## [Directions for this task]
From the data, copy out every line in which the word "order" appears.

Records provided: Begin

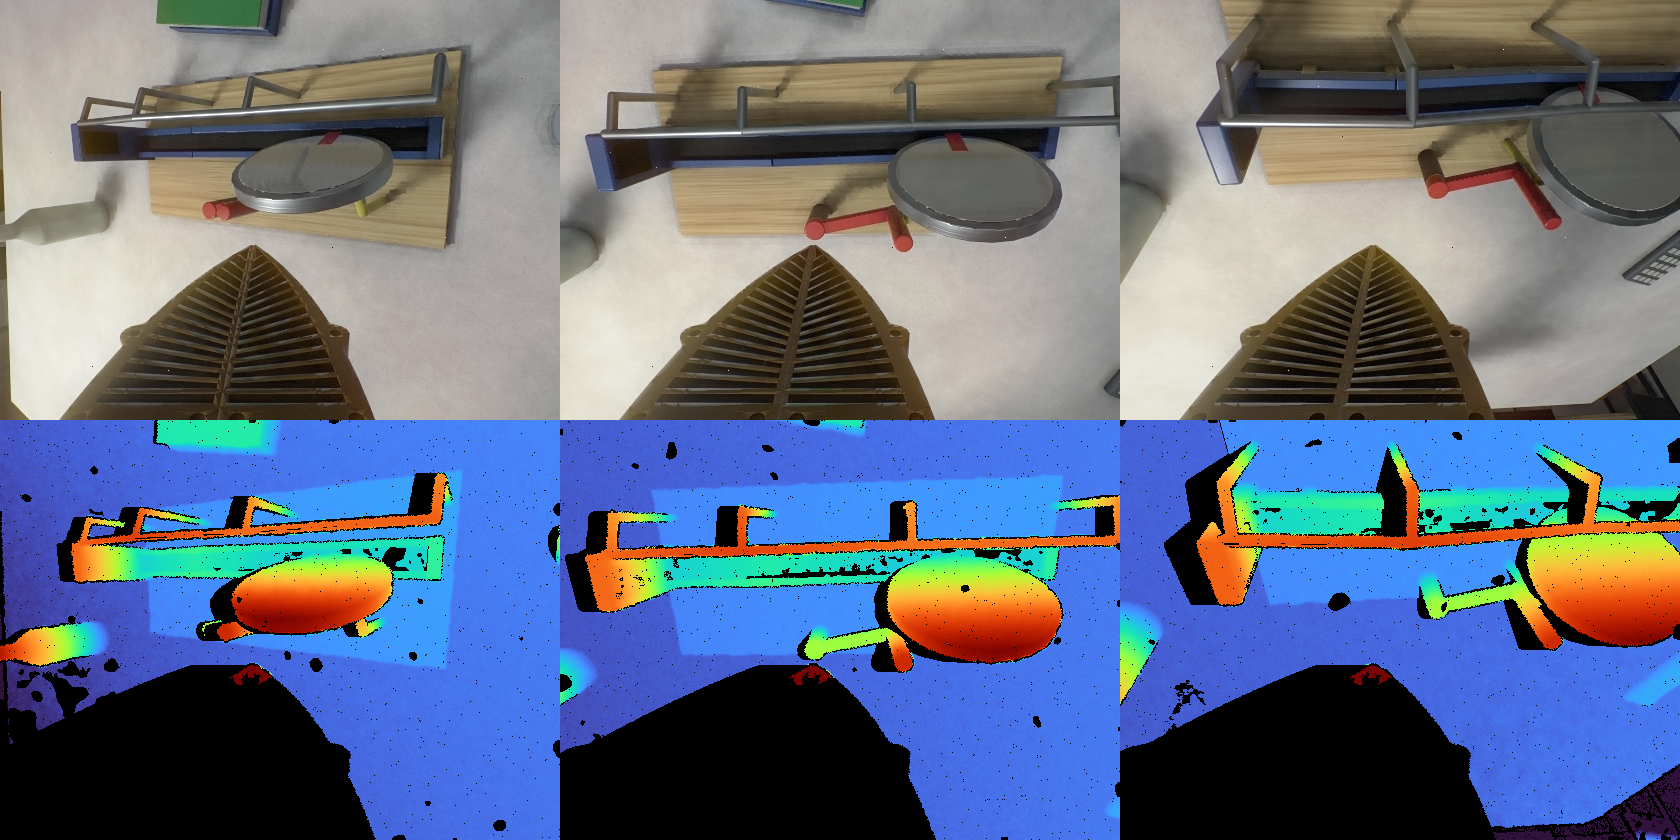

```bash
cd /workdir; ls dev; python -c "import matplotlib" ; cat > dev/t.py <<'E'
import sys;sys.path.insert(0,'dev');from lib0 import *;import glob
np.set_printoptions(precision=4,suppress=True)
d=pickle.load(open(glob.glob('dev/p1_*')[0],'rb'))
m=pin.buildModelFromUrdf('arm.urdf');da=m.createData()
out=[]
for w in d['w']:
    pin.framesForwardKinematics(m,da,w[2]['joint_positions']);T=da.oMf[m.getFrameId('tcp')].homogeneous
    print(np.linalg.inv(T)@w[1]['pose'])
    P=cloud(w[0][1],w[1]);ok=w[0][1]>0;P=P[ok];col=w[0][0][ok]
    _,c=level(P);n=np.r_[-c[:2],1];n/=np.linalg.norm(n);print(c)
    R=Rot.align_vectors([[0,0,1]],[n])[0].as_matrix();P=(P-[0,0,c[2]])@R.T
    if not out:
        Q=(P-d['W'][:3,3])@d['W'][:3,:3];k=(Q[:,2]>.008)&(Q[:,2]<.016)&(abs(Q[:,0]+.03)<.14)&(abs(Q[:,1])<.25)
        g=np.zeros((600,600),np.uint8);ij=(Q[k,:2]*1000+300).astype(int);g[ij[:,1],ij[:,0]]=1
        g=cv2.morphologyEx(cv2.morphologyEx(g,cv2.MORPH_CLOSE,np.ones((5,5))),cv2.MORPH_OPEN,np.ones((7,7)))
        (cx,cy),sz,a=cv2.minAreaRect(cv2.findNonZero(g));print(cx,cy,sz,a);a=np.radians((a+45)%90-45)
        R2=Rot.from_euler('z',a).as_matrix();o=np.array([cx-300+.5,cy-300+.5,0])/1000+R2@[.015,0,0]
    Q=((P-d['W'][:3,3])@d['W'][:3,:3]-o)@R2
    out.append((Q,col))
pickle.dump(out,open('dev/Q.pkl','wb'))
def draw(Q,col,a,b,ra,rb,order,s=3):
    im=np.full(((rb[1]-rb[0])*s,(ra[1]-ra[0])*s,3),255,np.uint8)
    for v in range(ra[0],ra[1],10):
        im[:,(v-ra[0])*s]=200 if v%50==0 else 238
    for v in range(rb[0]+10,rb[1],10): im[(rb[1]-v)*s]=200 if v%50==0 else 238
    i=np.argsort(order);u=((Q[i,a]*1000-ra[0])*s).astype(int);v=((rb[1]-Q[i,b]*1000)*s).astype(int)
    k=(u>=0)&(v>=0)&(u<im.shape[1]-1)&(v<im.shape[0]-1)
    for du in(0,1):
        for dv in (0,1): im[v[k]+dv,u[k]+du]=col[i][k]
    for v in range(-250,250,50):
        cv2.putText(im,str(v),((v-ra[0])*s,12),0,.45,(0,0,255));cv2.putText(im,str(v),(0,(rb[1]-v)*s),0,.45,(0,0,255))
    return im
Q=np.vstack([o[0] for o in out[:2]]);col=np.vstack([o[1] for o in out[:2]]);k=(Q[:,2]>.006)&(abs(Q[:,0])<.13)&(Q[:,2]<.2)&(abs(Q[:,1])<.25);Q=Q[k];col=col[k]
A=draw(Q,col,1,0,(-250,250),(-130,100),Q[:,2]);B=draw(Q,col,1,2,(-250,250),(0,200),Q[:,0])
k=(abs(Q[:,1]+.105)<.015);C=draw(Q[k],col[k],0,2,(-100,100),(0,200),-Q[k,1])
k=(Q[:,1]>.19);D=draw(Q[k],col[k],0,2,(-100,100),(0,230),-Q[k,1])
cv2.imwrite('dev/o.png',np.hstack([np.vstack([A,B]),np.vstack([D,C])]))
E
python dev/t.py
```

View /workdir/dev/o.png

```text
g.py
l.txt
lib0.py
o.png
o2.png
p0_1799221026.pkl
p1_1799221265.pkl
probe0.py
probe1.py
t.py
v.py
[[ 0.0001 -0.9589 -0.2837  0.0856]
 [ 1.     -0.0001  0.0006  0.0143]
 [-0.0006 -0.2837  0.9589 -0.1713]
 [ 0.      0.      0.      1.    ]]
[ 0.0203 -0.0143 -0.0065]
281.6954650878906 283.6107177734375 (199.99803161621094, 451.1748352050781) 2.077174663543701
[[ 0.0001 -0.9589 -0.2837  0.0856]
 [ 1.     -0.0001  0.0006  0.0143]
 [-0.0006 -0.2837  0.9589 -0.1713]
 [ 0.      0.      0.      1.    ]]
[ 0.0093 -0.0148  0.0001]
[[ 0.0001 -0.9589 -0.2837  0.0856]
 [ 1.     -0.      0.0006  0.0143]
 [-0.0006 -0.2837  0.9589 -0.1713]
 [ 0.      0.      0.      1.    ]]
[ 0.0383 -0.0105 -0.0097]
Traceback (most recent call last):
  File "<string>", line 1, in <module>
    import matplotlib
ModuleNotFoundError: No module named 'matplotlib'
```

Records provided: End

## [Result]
def draw(Q,col,a,b,ra,rb,order,s=3):
    i=np.argsort(order);u=((Q[i,a]*1000-ra[0])*s).astype(int);v=((rb[1]-Q[i,b]*1000)*s).astype(int)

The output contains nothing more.